Join us for an evening of vocal exercises and listening with Nathalie Wuerth and guests, performing collectively generated scores based on every-day practices of maintenance.
Exploring the soundscape of so called
white noise
both abstractly
and more concretely as the rhythms of reproductive labour.
Soundtracks of white noise, from vacuum cleaners, hair dryers, washing machines are uploaded on the internet and used as lullabies or background sound to relax or fall asleep to.
White noise is a complex sound. During her residency at Primary, Nathalie Wuerth will be looking for ways to perform it as a group, using notions of polyrhythmic patterns and visual and spatial notations as guidelines.
Nathalie Wuerth is an artist based in Stockholm, Sweden. Her work is informed by performative practice and feminist discourse.
In Wuerth’s work, the voice is used as a material to measure space and to relate to ones self and the surroundings, both social and material. Testing the limits of the body and it’s languages, from pre-verbal states of language to citational practice, the voice tries to occupy an other, that of a vacuum cleaner and of a series of insects, to that of a mythological figure such as Medusa. Lately involved in the feminist movement around Wages for Housework, the voice has been used to map housework in private homes and perform it collectively as a choir.

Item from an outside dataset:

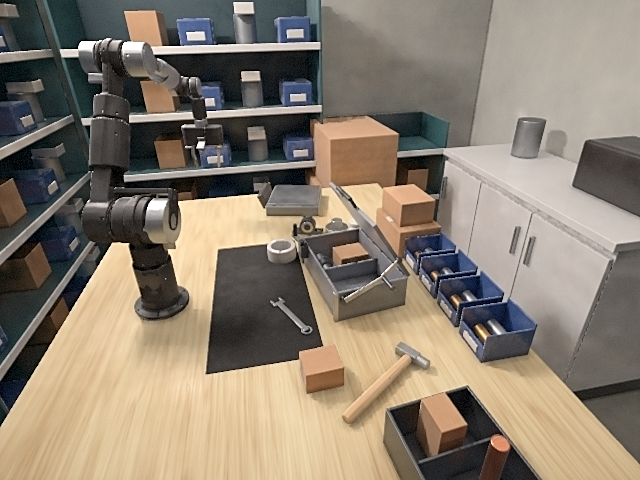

Wuerth has previously presented the work Clair the ear – a domestic choir at Konsthall C (2016), the solo performances AspIre at Norrtalje konsthall (2016) and Mmm at Marabouparken (2017), as well as published a poster Day-to-day in the magazine Bang (2017) and participated in group shows at the Index Foundation (2018) in Sweden, at Spectrum (2016) and Acud macht neu (2018) Germany and PAB (2016) Norway.